According to news reports, Lydia Schatz was an eight-year old girl
[1], adopted in 2007 from
Liberia[2] by Kevin and Elizabeth Schatz of northern
California.
After a 1 A.M. 911 call
[3] on the fifth of February in which emergency services were summoned to the home and resuscitated
Lydia, police also found her eleven-year old sister Zariah
[4] to have “deep bruising”
[5] injuries “which authorities believe resulted in significant muscle tissue breakdown that impaired [her] kidneys and possibly other vital organs.”
Lydia died
en route from one hospital to another, and Zariah’s injuries put her in the hospital on dialysis.
Lydia and Zariah were injured while the parents held down the girls as they “took turns” beating them[6]. Lydia died from an hours-long whipping with a fifteen-inch length of quarter-inch “plumbing supply line.”[7] According to a police officer, the reason given for Lydia’s punishment was that she had mispronounced a word[8] during a reading lesson. Zariah was just a bad influence.[9] After his step-sister’s death and his subsequent placement through child protection services, Lydia’s ten-year old step-brother, the Schatz’s biological son, was also found with injuries.[10]
The type of punishment given to Lydia and Zariah is recommended[11] in the book To Train Up A Child[12] by Michael and Debi Pearl, although in the book the authors do caution against abuse. The abuse which the Pearls counsel against is characterized as uncontrolled parental anger[13], not as corporal punishment.[14], [15] Lynn Paddock, a mother convicted of suffocating Sean, her four-year old adopted son, in 2006, also credited the Pearls’ method of “discipline techniques”[16] for her actions.
Mr. and Mrs. Schatz have yet to have their day in court, and judging them in the court of public opinion without all the facts in evidence is probably rash. Still events such as the tragic death of a child, injuries to another child requiring hospitalization, and injuries evident upon a third child provoke such reactions.

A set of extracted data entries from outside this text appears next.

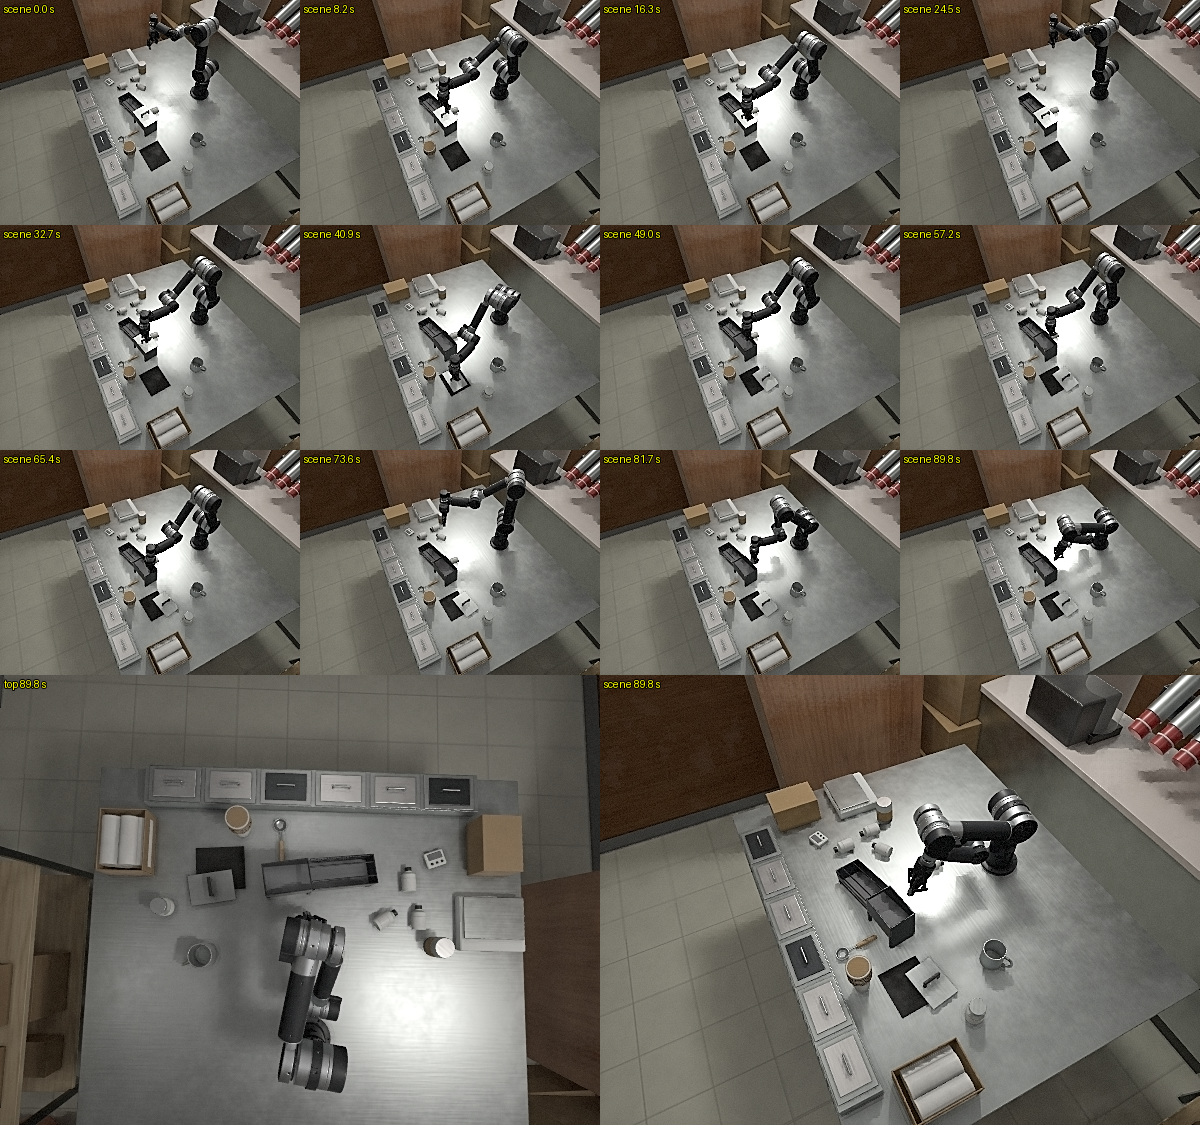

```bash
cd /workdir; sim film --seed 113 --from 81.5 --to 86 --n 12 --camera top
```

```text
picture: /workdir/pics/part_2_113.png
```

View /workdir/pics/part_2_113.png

A further outrage is the reaction of the writer of the book credited as providing the guidance for the parents: Mr. Pearl laughed.[17]
In online discussions, supporters of the Pearls have said that the parents who killed the children are the ones who prosecutors should target, not the Pearls. That is indeed what has happened. The Schatzes are under detention pending investigation and trial, and Lynn Paddock is convicted. The Pearls are still selling books.
As for who is responsible, no one has ever indicated that the parents who are, so far, alleged to have killed the children should be absolved of responsibility because they were so weak-minded that they honored ink-on-paper over the evidence of their lying eyes that what they were doing was killing their child. But, in our society, we do have a tradition of responsibility for the effects of our actions, and the Pearls' actions of writing that book can be connected to the outcomes of at least two dead children. People who manufacture goods that are dangerous when used as directed are required (unless they make cigarettes) to change the dangerous part of their product.
I would think that it would be even more persuasive as an argument when the (larger, stronger) actors play out their actions on another (weaker, and in thrall) party who is an involuntary participant.
We may not be able to hold the originators of the ideas physically accountable, but we are right to be filled with disgust at the results, and the reaction.
[8] “Homicide, abuse probe continues …”
[11] “DA links fundamentalist ‘training’ to Paradise girl’s death,”
[13] To Train Up A Child, Michael and Debi Pearl, page 48, c. 1994, “Forms of Abuse Only a few parents are categorically abusive. But, many parents sometimes give in to an abusive manner or employ abusive methods. The child is rebellious. The parent suddenly loses it and screams out.”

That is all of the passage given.